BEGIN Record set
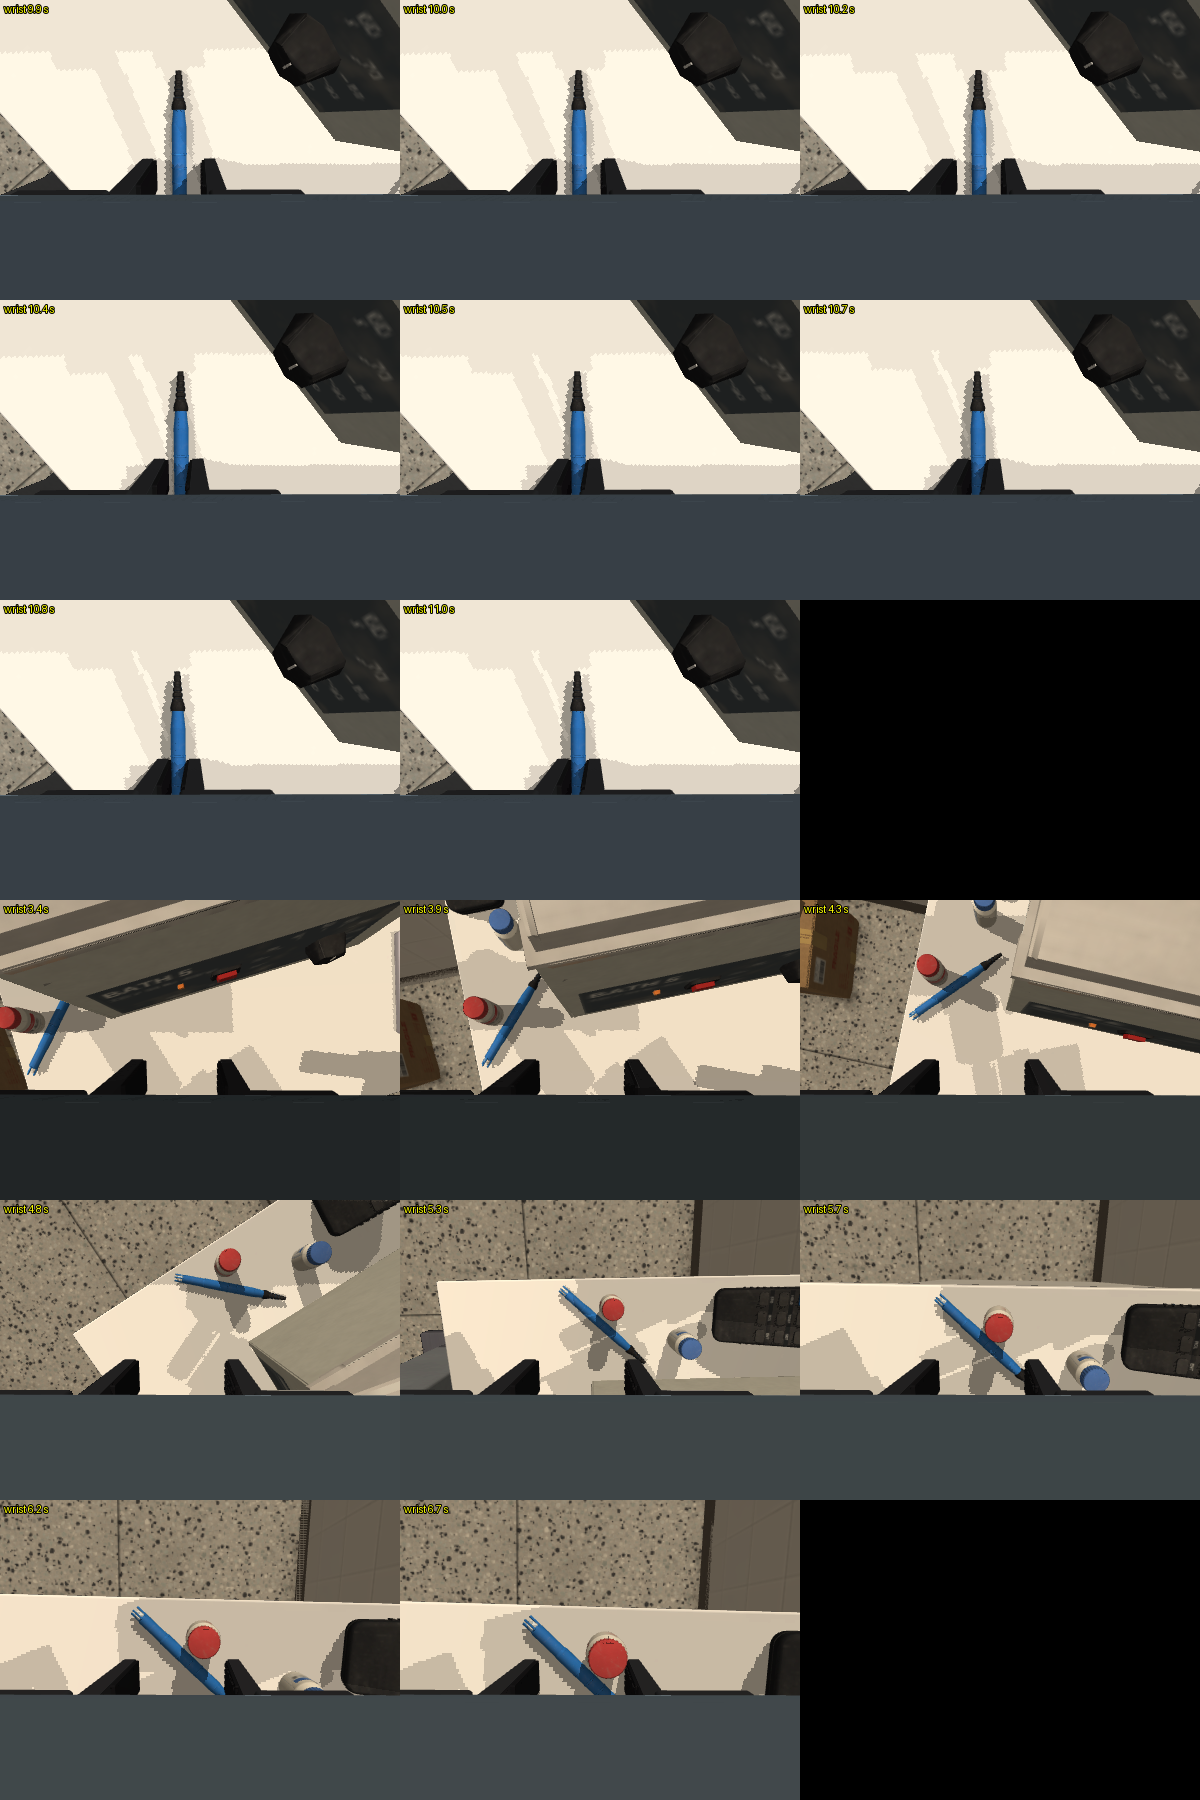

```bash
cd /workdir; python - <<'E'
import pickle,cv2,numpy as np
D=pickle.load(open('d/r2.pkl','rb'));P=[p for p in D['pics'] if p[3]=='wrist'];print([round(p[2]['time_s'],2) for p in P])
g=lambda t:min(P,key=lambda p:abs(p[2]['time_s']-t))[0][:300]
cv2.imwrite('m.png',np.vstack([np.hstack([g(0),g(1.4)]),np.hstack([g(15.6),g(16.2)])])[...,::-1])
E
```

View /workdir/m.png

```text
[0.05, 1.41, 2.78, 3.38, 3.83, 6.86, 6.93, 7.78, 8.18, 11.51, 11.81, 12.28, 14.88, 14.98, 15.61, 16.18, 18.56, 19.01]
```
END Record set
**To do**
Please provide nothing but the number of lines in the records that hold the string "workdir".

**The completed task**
2